次の文章がまたすこぶる興味深い。《三、夫は肉食を主として精力を旺盛にし、妻は菜食を主とすると、精力の旺盛な夫と同性の男児が生れる》。《四、男児を受胎し易い月と、女児を受胎し易い月があるから、それを考慮に入れること。一月二月三月は、男児を受胎し易いやうである》。こういった記述から当時の男尊女卑の通念が読み取れるが、軍国主義だった配下で、やはり女子よりも男子を優遇し産めよ、という意志にならざるを得なかった社会であった。《五、雑念を払つて、受胎時は目的のために努力すること》。《六、受胎時日に因つて、男女性別が決定するといふ説》。ちなみに、この小冊子の監修者なる専門医の実名はどこにも記されていないのである。

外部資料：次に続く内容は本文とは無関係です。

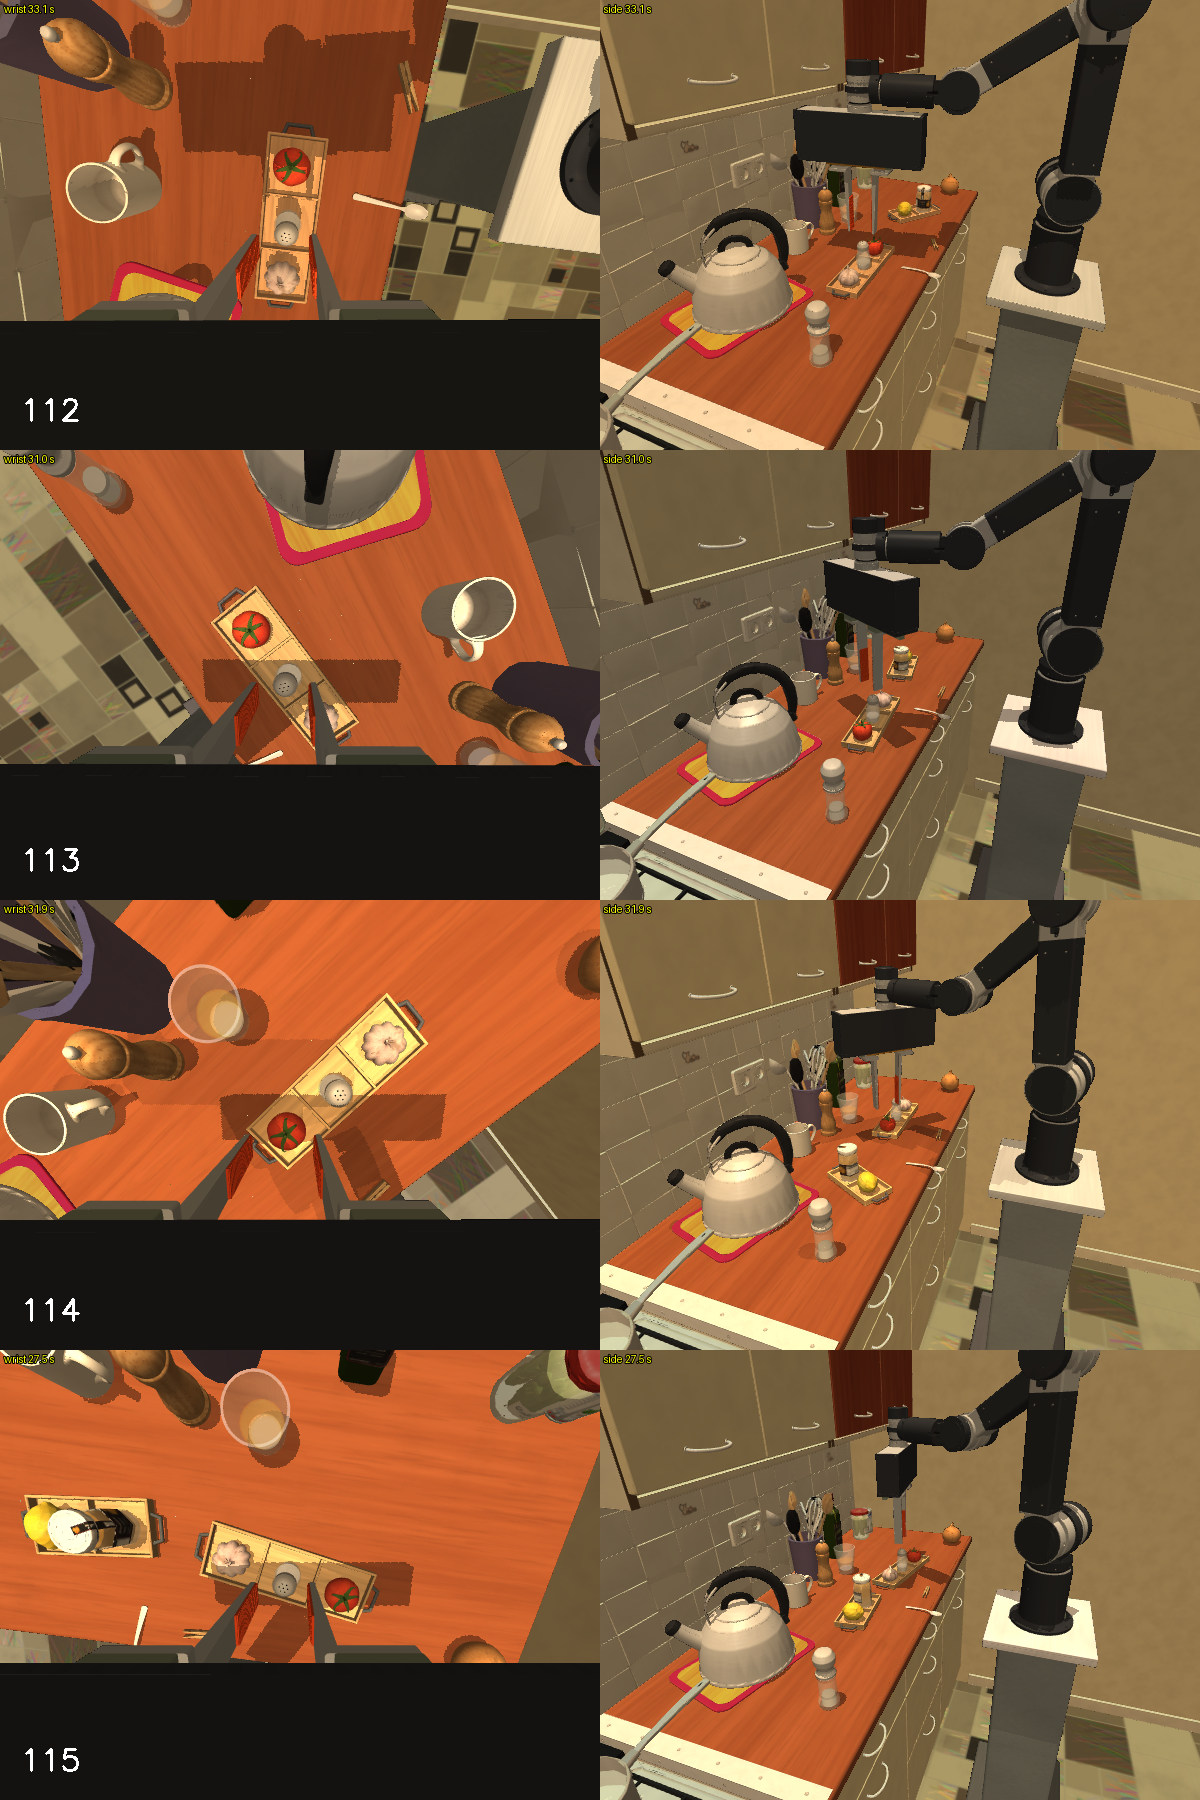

しかしながらこの小冊子は、本当にこまかいことまで書かれている。「妊娠九ヶ月の心得」では、「早産の予防と手当」といった項目や「乳房の手当」といった項目まである。《七ヶ月くらゐから、ときどきアルコールで乳房を拭いておけば、皮膚も丈夫になり、創を防ぐので、産後乳房炎等にかからない。乳房の皮膚が弱いと、糜爛や擦過傷等ができ易く、その創から黴菌が入り、乳房炎などを起すのである》。《短い乳首や凹んでゐる乳首は産後授乳に差し支へるから、妊娠中から、ときどき指で引張り出しておくこと》。
「赤坊の衣類の準備」では、美しいイラストで赤ちゃん用の季節ごとの衣類が記されていたり、寝具なども。「出産の心得」の全14項目のページともなると、俄然、緊張感が伝わってくるような記述が増える。「分娩の始まる徴候」、「陣痛と腹圧(努責)」、「子宮口が開くまで」、「お産の経過」、「分娩前の注意」、「産婦の覚悟」、「早期破水の原因」、「骨盤端位分娩時の障害」、「陣痛微弱の原因」、「陣痛を強める法」、「陣痛の過激な場合」、「分娩中の異常出血」、「産婆の間に合はぬ時の注意」。
今となっては、これらの記述の医学的根拠あるいは実際的出産方法の是非はあるにしても、昭和初期の出産にかかわるあらゆる情報が網羅している点で、この付録小冊子は貴重な歴史的資料である。出産時の、部屋の支度品がことこまかなイラストになっているのを見ても分かるように、美しく、実に分かりやすい。まさに“安産の手引き”として大いに役立ったことだろう。
やや横道に逸れたことで恐縮だけれど、この小冊子一冊があれば、映像作家ならば、当時の暮らしの中で妊婦の生活から出産までを、ディテールある短篇映画に仕立て上げることが可能なはずだ。それだけの情報が詰まっているのである。
素敵なお産をしようという心持ちは、今も昔も変わらない。若い男子も、女性における出産という人生の大切な局面について、関心を持っていただけることを切に願う。